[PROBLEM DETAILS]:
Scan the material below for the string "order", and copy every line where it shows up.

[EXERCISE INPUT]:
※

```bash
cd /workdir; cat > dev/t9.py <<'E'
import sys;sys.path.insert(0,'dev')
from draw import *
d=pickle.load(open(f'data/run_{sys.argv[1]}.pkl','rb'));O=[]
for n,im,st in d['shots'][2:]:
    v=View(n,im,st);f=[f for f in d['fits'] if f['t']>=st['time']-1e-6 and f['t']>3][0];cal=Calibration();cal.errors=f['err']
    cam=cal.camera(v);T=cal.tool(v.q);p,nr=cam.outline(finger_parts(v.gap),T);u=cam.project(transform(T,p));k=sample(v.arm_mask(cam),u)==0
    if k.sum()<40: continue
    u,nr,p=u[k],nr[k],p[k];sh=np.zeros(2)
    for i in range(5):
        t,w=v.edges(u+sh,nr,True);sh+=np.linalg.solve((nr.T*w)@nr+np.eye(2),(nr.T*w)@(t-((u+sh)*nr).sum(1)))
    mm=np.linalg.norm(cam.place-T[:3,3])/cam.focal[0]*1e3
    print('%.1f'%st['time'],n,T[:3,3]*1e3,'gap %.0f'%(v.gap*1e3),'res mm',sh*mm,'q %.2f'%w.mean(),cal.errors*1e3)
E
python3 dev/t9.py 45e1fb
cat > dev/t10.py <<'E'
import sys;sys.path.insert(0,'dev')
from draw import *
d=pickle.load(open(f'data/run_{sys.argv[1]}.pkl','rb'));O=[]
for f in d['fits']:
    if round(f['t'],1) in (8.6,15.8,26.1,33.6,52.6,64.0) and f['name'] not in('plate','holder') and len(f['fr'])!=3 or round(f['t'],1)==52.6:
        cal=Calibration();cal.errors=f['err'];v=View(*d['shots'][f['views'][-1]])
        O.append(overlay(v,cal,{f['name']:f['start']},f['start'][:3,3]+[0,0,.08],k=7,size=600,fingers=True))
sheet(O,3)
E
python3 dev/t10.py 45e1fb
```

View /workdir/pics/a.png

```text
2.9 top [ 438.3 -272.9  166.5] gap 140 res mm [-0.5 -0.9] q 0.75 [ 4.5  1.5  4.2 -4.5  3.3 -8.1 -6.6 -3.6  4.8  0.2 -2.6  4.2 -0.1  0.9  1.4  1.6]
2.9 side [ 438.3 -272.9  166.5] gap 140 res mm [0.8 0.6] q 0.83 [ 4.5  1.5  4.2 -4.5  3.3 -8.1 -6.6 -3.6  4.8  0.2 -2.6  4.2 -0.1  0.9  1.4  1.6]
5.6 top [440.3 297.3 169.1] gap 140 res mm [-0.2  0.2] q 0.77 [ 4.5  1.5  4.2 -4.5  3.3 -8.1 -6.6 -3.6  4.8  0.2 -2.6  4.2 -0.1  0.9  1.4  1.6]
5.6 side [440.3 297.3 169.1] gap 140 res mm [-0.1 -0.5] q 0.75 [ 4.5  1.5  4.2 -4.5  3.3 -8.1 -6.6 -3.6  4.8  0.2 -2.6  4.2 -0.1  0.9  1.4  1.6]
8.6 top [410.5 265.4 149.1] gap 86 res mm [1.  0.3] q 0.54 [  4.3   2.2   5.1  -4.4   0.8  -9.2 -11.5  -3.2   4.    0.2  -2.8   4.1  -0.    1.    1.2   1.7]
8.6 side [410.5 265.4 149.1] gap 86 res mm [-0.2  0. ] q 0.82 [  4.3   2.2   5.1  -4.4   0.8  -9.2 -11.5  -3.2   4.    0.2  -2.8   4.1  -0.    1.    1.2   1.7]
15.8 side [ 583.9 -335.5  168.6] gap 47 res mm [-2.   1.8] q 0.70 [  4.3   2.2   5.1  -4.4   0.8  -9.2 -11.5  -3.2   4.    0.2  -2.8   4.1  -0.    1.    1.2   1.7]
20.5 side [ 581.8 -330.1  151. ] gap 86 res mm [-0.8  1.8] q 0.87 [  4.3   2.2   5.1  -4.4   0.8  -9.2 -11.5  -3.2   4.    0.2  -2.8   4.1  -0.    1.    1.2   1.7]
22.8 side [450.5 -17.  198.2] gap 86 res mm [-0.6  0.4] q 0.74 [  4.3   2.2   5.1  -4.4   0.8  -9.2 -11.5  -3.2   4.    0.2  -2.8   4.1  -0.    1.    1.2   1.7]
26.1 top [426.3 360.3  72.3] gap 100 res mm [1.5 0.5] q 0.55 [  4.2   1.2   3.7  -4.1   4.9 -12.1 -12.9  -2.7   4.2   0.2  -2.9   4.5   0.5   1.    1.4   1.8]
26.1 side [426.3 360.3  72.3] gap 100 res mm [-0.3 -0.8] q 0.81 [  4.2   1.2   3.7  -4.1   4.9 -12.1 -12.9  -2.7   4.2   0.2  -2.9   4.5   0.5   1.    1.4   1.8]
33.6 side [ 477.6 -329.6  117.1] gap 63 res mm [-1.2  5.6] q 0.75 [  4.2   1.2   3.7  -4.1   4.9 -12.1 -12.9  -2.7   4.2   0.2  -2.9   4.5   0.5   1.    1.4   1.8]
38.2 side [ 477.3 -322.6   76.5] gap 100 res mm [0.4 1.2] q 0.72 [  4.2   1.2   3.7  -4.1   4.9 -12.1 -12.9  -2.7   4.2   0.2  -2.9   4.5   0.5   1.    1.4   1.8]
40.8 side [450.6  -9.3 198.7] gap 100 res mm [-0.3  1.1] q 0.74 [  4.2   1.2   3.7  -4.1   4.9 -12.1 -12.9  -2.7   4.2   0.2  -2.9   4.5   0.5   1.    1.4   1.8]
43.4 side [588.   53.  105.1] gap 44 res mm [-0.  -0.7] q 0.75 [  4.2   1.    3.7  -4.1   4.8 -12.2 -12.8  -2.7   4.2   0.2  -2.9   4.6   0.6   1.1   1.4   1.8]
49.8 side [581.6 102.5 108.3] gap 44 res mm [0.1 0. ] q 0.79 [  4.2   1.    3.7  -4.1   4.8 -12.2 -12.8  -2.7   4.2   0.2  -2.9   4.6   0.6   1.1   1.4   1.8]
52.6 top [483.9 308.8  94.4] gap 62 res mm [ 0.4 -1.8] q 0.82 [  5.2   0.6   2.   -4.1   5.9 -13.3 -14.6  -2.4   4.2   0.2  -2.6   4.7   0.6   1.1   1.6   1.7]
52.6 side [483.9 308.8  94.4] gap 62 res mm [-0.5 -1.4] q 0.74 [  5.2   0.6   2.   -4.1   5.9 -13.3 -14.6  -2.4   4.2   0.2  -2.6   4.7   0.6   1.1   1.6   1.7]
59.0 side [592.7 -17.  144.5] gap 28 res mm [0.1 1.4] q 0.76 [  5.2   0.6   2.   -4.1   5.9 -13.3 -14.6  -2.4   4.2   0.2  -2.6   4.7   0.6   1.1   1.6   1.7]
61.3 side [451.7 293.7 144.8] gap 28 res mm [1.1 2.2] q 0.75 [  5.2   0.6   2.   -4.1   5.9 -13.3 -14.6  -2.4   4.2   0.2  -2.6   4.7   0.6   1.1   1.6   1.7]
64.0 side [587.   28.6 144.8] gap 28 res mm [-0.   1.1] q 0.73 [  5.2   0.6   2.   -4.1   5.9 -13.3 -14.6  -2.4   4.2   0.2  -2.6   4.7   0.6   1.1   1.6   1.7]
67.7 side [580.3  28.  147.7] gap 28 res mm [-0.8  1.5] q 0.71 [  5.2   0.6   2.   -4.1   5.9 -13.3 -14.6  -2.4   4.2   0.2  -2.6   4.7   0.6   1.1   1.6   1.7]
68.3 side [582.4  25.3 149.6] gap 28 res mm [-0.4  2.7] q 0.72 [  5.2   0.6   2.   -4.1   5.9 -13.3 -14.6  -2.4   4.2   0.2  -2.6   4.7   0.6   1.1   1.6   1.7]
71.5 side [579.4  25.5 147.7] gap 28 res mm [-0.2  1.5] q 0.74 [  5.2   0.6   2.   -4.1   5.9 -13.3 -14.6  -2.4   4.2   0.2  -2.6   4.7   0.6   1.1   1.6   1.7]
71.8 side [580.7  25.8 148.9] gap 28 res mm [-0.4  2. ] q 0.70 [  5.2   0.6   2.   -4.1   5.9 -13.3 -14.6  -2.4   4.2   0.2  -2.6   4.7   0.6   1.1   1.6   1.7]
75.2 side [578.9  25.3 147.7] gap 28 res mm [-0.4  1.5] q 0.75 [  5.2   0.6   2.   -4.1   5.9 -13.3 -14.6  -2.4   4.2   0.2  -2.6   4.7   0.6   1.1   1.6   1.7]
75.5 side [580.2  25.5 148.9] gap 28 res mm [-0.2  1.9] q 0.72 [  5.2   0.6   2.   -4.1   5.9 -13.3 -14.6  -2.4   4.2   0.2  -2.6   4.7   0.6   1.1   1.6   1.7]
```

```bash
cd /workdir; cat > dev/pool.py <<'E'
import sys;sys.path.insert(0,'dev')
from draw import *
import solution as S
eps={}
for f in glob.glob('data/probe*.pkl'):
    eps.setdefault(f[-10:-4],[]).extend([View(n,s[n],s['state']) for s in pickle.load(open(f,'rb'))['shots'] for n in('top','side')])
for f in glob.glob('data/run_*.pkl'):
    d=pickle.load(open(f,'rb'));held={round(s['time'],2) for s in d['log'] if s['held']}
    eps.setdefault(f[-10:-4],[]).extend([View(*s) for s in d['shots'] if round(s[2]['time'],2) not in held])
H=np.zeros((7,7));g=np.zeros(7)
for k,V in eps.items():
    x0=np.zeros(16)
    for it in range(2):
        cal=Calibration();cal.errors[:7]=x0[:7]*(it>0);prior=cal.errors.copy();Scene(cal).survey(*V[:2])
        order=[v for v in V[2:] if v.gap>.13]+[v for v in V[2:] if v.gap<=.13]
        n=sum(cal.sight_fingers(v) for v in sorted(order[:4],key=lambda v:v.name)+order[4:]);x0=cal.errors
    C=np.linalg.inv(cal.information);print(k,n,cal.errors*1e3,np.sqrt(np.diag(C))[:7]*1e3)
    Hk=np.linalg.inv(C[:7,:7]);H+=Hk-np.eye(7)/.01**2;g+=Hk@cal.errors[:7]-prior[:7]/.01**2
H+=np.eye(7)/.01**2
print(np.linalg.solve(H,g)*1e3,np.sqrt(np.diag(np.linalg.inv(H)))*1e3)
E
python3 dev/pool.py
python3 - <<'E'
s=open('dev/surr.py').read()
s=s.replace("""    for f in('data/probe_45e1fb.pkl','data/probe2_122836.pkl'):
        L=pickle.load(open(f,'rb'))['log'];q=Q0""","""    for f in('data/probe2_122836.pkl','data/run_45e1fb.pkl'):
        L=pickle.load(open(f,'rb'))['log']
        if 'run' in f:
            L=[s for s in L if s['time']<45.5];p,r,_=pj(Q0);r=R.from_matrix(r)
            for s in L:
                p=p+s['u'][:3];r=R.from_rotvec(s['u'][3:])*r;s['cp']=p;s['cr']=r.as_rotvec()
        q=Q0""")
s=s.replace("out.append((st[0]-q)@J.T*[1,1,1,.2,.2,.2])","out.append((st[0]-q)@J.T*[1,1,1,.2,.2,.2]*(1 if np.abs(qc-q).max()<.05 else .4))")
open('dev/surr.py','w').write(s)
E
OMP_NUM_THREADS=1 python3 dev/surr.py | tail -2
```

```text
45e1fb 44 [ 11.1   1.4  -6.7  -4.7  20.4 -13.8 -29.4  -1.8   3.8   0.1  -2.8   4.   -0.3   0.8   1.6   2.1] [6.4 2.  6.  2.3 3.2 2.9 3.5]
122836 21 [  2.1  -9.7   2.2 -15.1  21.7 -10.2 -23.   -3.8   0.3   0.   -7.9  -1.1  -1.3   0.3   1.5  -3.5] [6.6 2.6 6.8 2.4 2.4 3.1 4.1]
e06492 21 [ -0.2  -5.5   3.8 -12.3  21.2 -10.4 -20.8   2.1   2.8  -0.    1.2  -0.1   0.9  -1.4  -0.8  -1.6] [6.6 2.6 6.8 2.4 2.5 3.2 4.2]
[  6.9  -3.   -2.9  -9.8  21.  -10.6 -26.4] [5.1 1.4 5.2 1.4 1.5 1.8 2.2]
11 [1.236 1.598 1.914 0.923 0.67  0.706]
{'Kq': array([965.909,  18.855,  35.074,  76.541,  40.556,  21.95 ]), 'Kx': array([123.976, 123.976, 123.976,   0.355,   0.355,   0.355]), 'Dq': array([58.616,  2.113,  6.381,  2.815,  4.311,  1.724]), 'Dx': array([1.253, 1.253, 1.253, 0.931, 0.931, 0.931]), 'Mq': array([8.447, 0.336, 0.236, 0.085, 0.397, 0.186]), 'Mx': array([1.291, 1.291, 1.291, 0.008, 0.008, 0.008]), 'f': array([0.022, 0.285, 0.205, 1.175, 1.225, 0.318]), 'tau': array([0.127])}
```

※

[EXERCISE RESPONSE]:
        order=[v for v in V[2:] if v.gap>.13]+[v for v in V[2:] if v.gap<=.13]
        n=sum(cal.sight_fingers(v) for v in sorted(order[:4],key=lambda v:v.name)+order[4:]);x0=cal.errors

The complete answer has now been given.